東は、知内のチコモタインを東の大酋長と認める。
④夷役の分配。
他国からの商船から税を徴収し、それを東西大酋長へ分配する。
⑤狄の商船の儀礼設定。
奥地から訪れる狄の船は、それぞれ天の川,知内川の沖で帆を下げ停船、一礼する。
これを決めたとする。
よく引用される箇所が、宝物を渡した時に東西大酋長は「神の様だと喜んだ」と言う一節。
よって文献によっては、これをもって蠣崎氏の北海道での地位が上がったとする向きも…それは厳しいだろう。

「一方、鎌倉期に「蝦夷管領」として津軽郡に勢威を振った安東(安倍)氏は、下国家が十五世紀なかば南部氏に追われて十三湊から蝦夷松前に走ったのち、桧山(能代市)におちつき、また同族の鹿季(庶季)は十五世紀初め頃に土崎湊に移り湊家を開いた。上国(筆者註釈:恐らく下国の誤植)安東は湊家との抗争や南部氏の津軽進攻によって文亀二年(一五〇二)のころまでに大光寺城(弘前市)・藤崎城をともに失ったと伝える。このように安東しは、南部の圧力によって津軽を失うことになったが、このうち桧山安東は十六世紀に入ってのちも代官(=松前守護職)蛎崎の徴収する関税の大半を上納させ、また軍役を勤仕させ?など、蝦夷管領権にもとづく財政収入と軍事力のに支持されるところが大きかった(海保嶺夫「松前家臣団の成立」)。安東氏の蝦夷への敗走が滅亡をまぬがれるクッションとなり、また小野寺との合戦に蝦夷アイヌを動員したこと注目される。十六世紀なかば下国愛季か、後嗣の絶えた上国友季の跡を相続して両家を統一したころから、南部氏との緊張は一段と強まり、鹿角郡および比内(秋田県比内町)で抗争が激しくなる。
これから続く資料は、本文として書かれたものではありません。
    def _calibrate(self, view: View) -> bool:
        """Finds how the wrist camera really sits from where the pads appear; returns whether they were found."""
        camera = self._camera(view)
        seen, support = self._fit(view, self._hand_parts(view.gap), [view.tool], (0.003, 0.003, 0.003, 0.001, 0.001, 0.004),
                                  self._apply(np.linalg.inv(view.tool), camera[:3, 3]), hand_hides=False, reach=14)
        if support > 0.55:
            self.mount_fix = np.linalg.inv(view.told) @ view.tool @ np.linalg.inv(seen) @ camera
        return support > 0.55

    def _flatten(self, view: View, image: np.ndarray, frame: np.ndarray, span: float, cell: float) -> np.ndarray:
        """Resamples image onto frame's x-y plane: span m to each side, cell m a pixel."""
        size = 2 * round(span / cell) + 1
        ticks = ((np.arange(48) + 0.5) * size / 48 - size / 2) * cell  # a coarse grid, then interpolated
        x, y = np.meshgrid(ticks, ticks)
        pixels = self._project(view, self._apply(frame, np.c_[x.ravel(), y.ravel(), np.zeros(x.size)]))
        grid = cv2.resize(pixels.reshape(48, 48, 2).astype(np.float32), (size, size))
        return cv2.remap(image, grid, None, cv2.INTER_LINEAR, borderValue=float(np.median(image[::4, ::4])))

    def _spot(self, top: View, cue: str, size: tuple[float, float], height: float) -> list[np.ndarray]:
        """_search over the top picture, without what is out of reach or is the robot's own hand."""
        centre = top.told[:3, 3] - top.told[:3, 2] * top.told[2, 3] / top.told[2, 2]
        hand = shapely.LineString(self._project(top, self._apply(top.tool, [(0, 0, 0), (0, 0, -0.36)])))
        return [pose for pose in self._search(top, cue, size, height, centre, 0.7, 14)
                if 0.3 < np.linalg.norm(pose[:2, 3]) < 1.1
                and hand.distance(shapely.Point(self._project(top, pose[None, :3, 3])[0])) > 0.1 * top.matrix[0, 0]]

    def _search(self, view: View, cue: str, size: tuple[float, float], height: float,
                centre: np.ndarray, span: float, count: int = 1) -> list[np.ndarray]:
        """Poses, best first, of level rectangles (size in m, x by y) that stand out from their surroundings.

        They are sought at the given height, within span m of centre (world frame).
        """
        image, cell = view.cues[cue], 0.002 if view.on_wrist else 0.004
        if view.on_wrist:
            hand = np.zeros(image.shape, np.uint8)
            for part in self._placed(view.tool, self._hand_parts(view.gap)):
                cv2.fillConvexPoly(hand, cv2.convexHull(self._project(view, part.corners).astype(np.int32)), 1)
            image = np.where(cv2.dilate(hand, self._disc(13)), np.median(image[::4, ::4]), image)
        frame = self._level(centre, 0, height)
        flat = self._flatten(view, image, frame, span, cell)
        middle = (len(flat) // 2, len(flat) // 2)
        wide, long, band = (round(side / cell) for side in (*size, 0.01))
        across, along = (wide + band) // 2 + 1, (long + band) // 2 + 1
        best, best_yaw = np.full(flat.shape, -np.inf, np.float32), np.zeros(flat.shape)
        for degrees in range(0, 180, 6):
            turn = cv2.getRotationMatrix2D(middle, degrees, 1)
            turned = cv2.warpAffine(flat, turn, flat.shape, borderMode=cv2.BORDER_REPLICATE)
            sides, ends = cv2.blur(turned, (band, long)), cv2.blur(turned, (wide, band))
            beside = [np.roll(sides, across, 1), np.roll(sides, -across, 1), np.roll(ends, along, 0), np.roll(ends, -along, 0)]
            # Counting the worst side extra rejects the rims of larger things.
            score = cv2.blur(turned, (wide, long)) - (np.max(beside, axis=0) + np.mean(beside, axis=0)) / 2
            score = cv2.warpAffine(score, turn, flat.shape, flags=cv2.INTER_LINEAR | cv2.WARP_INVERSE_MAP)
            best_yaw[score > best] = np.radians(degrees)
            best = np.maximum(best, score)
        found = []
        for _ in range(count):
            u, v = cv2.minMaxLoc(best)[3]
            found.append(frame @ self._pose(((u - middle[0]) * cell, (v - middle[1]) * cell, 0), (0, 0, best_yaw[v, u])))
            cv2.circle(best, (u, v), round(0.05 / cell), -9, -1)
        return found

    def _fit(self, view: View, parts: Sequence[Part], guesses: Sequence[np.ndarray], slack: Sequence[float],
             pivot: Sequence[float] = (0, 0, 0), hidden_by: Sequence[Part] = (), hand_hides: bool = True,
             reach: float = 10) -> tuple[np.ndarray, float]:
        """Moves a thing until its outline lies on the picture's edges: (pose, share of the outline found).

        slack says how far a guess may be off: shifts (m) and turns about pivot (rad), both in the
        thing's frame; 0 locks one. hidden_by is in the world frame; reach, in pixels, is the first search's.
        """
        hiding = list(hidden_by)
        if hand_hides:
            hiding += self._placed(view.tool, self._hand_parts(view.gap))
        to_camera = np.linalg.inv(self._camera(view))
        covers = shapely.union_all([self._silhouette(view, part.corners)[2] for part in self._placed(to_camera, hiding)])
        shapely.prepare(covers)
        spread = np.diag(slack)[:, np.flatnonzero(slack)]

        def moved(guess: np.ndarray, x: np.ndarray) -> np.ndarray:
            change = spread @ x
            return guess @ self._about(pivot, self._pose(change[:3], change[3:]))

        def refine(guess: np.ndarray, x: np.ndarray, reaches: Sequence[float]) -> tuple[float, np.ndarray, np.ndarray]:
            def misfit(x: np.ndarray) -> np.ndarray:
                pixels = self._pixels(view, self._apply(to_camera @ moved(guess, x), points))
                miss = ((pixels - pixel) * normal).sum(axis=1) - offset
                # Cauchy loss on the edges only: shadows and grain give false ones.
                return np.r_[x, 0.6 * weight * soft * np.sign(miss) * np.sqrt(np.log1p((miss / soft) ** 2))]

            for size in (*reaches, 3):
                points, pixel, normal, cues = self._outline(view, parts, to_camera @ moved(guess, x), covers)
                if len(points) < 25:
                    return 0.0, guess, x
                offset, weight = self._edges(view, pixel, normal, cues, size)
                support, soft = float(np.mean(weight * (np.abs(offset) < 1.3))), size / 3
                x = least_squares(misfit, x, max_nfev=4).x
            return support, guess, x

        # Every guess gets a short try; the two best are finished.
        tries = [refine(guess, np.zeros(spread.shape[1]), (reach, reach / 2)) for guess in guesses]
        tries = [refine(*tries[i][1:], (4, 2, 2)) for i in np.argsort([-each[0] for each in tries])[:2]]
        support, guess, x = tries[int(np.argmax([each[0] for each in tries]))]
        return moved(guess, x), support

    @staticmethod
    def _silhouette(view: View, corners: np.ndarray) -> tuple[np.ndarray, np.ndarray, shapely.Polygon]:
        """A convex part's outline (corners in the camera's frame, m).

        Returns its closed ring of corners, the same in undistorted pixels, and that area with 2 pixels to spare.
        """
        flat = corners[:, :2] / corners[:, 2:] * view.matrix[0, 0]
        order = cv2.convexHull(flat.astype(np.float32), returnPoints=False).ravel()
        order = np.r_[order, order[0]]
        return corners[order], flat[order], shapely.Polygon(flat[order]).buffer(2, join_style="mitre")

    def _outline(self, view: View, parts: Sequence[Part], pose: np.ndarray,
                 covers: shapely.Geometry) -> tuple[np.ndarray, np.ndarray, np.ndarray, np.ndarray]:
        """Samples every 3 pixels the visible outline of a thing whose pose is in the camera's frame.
」

「大名権力の形成」 小林清治 『中世奥羽の世界』 小林清治/大石正直 東京大学出版会 1978.4.20 より 引用…

まずは③〜④。
https://tekkenoyaji.hatenablog.com/entry/2021/10/02/083230
実は、安東舜季の父、安東尋季は北海道での内乱状態を武力制圧し、その時に蠣崎氏を松前守護職に任じ、蠣崎氏を安東準一門にした人物。
引用にあるように、蝦夷衆との交易の「上がり」は概ね檜山安東氏へ上納されていたとある。
また、これ以後、蠣崎季広は比内の浅利攻めを含めた「軍役」へ派兵している。
https://tekkenoyaji.hatenablog.com/entry/2021/01/30/170600
息子同士はこんな関係。
蠣崎季広がかなり気を使い、檜山との従属を示す書状は能代市史らでも掲載されている、その地位は親の代である程度確立されていたのにも関わらすだ。
前項でも参考とした海保氏の「中世の蝦夷地」でも、実は安東愛季の鹿角攻撃には蠣崎氏が参陣しており(南部の「内史略」では6千)、南部の認識は「安東氏の「家の子」扱い」していると指摘する。
この段階では、安東も南部も「蠣崎氏はただの代官」扱いなのだ。
実際、蠣崎(松前)慶広は幼い頃は「浪岡北畠氏」へ人質(そこで連歌茶の湯を習う)、家督を継いだ直後も安東愛季の元へ(実質当主は蠣崎季広が掌握)居たのは、書状らで解る。
これをもって地位確定ならば、むしろ「代官」としての地位。
更に、ハシタイン,チコモタインの勢力圏は、それ以前において「上国安東氏…上ノ国」「下国安東氏…知内や志海苔館ら」を認める事になると海保氏は指摘する。
確かにそうなのだ。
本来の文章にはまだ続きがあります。